Okay, so I searched the thread to read people's comments on Sin City when it first came out, and I have to say how relieved I was to read Hec's take on it:
First of all let me note that his movie is not Noir. This movie is a big Catholic passion play. It's a meditation on how much fleshly suffering you are willing to endure to be good. And not good in the eyes of the world, but to die justified. That is not Noir. Noir is Calvinist, fated. You don't die redeemed. You die because you fucked the wrong girl. You die because you made some stupid little half-assed mistake.
How many wounds to the male genitals were there in this movie? Six or seven at least. Because dicks are evil. Again...Catholic. Wounding the flesh again and again.
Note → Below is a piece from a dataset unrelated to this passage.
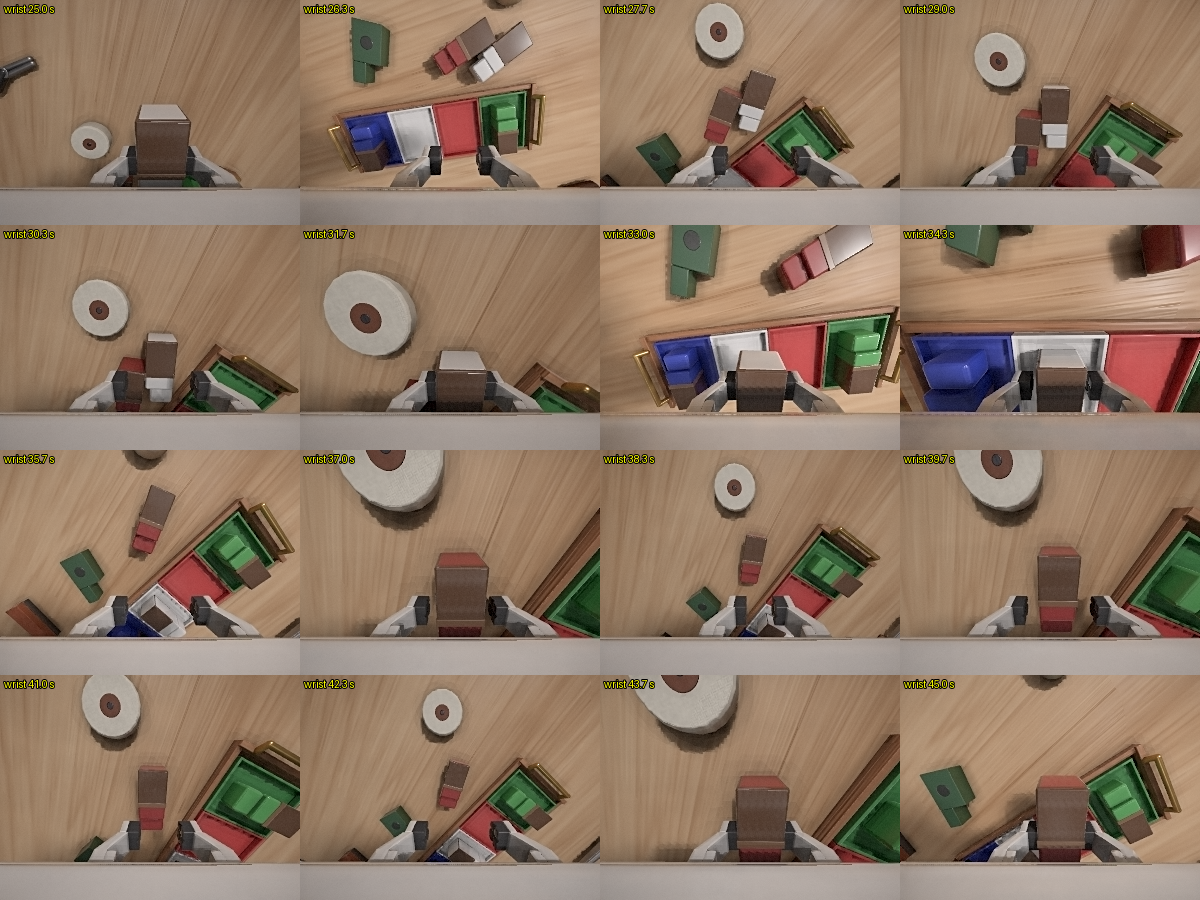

About 2 minutes into it, I knew it was never meant to be considered Noir. It was, for one thing, too self-consciously stylized to be Noir. And the characters were -- not stereotypes, but almost Jungian archetypes.
Where the Catholic sensibility of it struck me was in how women are portrayed. It doesn't matter that they're whores who kill to protect their territory, it doesn't matter that luscious Carla Gugino is a lesbian -- the women are portrayed as Righteous. Absolutely they are. Marv goes to operatic extremes to avenge Goldie, the whore who used him for protection but still made him feel loved. That's a twisted and almost beautiful 21st century version of courtly love, basically. Worship of The Woman as righteous and pure -- not sexually pure, not legally righteous, but you betcha they're portrayed as morally pure and righteous. Not just Marv avenging Goldie, but the whole clan of hookers, defending their territory so that they can work the streets on their own terms -- sure, it isn't legally righteous, and whores aren't generally seen as "pure," but defending your territory to maintain your own agency in the world? Righteous. Avenging angels.
And then there's Nancy. Little icon of innocence saved from the clutches of a rapist at the age of 11, who essentially "saves herself" for Hartigan, her savior, the man who is old enough to be her grandfather. (Understand, I *don't* think that 19-year-old Nancy is a virgin when Hartigan returns, but, again, I'm not talking about *sexual* purity; I'm talking about a purity of intent, and emotion.)
That's a very very Catholic take on women, twisted through Miller's psyche though it may be.